9) Questions for you (tailor to the company and role)
Role and expectations
- What problems would you want this engineer to own in the first 90 days? What does success look like?
- How hands-on is the role across design, coding, testing, and on-call?
Team and process
- How are projects prioritized and scoped? Do you use design docs/RFCs and postmortems?
- What’s your approach to code review, testing, and observability? Any SLOs/on-call structure?
Product and roadmap
- What are the highest-impact technical initiatives on the roadmap this quarter and year?
- How do you validate product bets (e.g., experiments, customer feedback loops)?
Company context
- How does engineering partner with product and go-to-market?

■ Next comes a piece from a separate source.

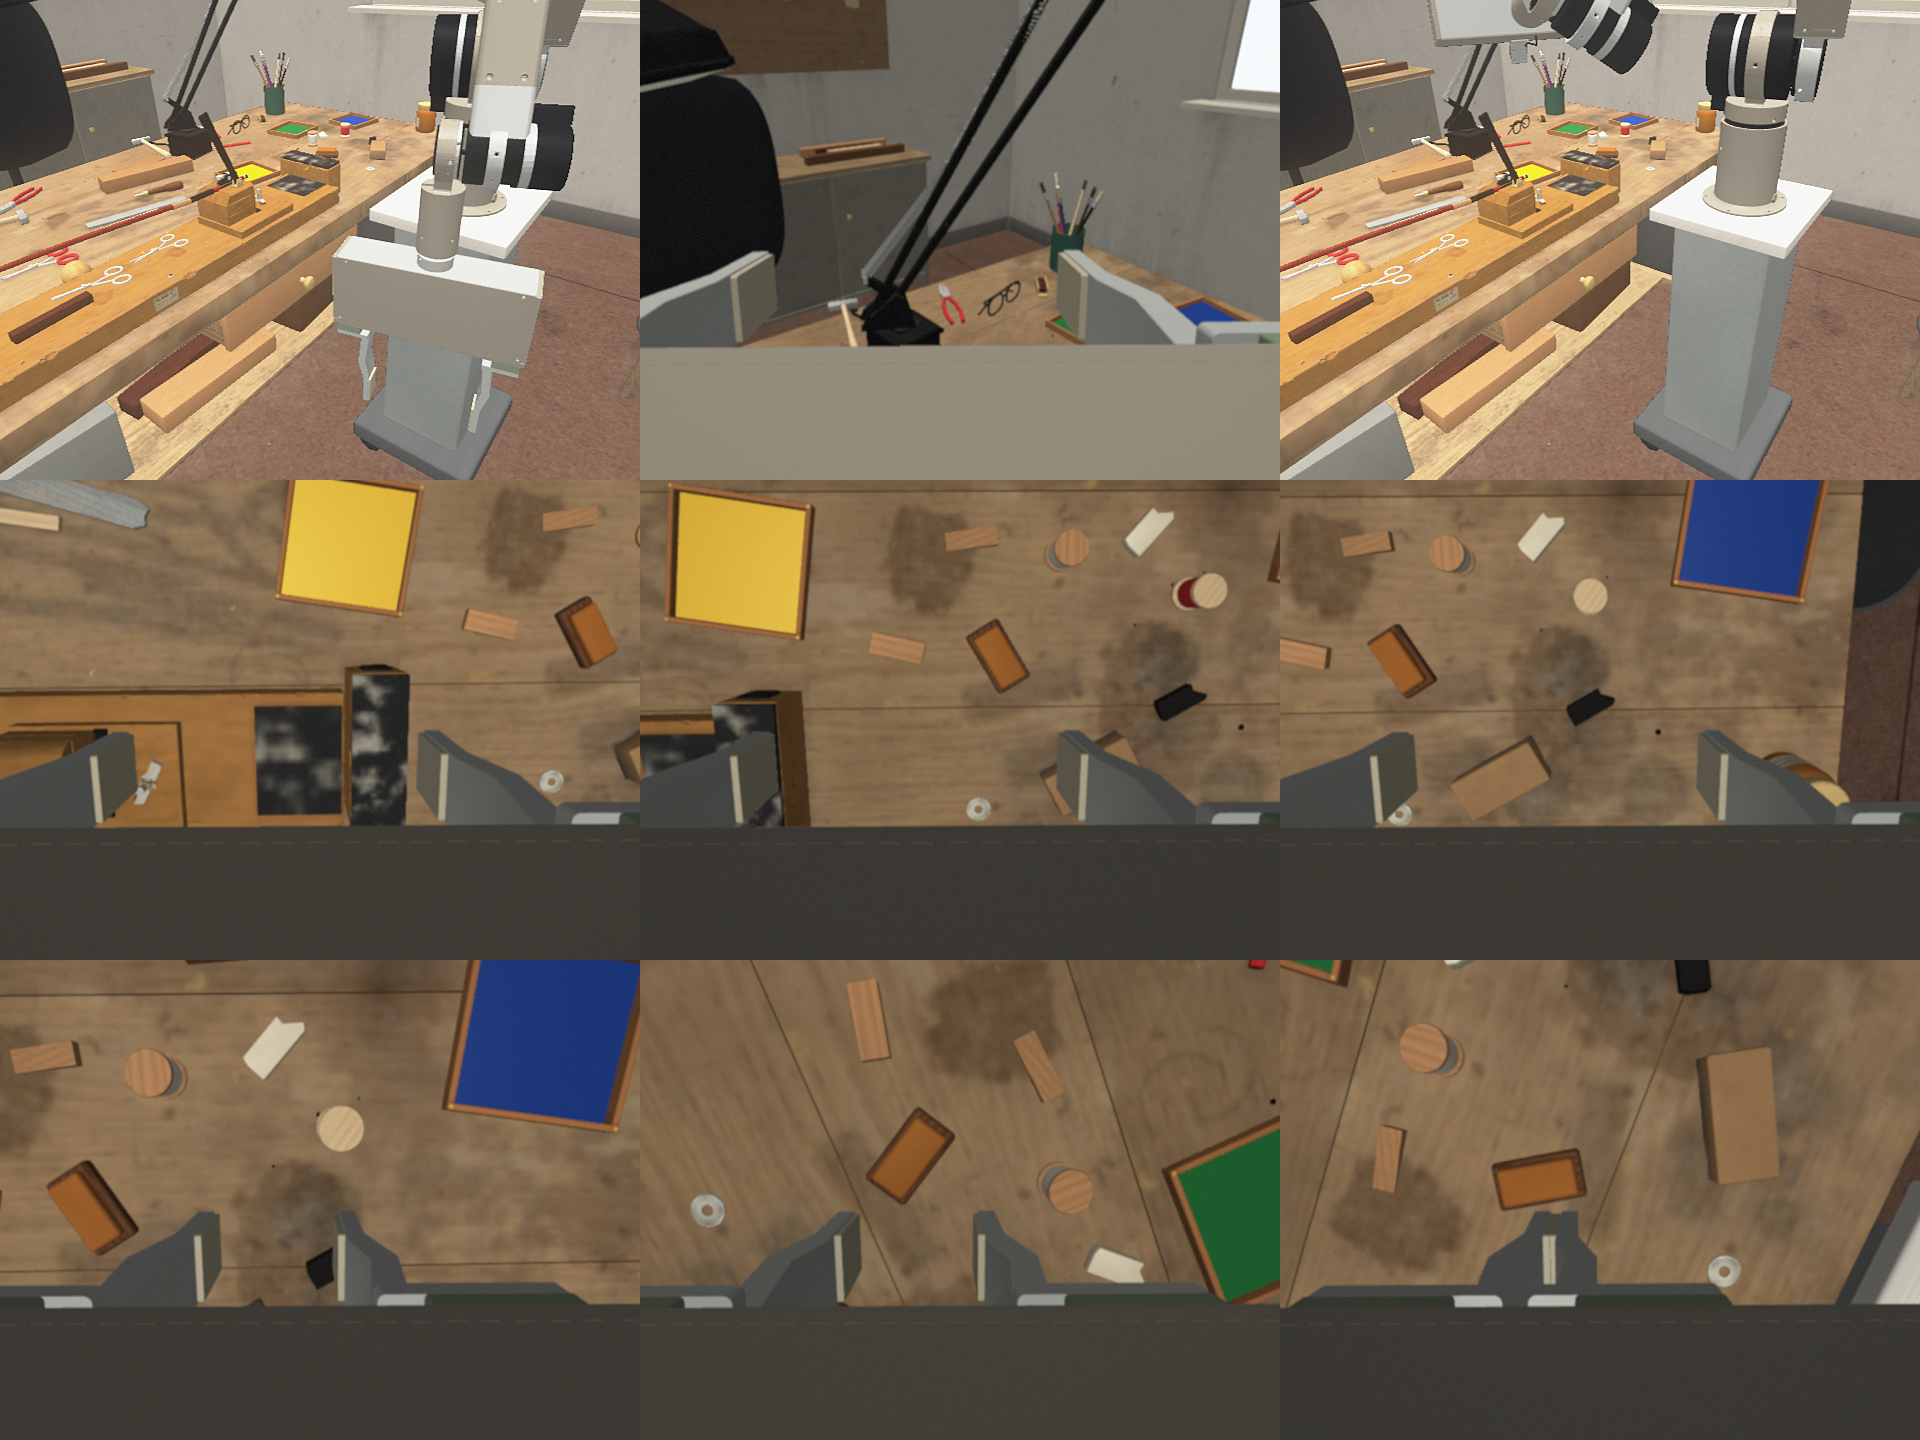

Any notable constraints (security, compliance, SLAs)?
- What are the biggest technical risks or unknowns over the next 12 months?
## Why this works
- It clearly maps to the interviewer’s checklist and quantifies impact.
- It shows ownership, technical judgment, and product thinking.
- It anticipates trade-offs and includes a thoughtful retrospective.
## Pitfalls to avoid
- Being vague about impact; always include numbers or SLOs.
- Listing tools without explaining why you chose them.
- Skipping challenges; show how you debug and de-risk.
- Over-indexing on tech and ignoring user/business outcomes.
## Guardrails and validation
- Use A/B tests with predefined success metrics and a power calculation; avoid peeking and novelty bias.
- Set SLIs/SLOs with alerting and an automatic rollback path.
- Stage rollouts: dev → staging → shadow traffic → canary → phased GA by tenant or region.
Use this structure with any project you’ve shipped—replace the domain, keep the rigor and numbers.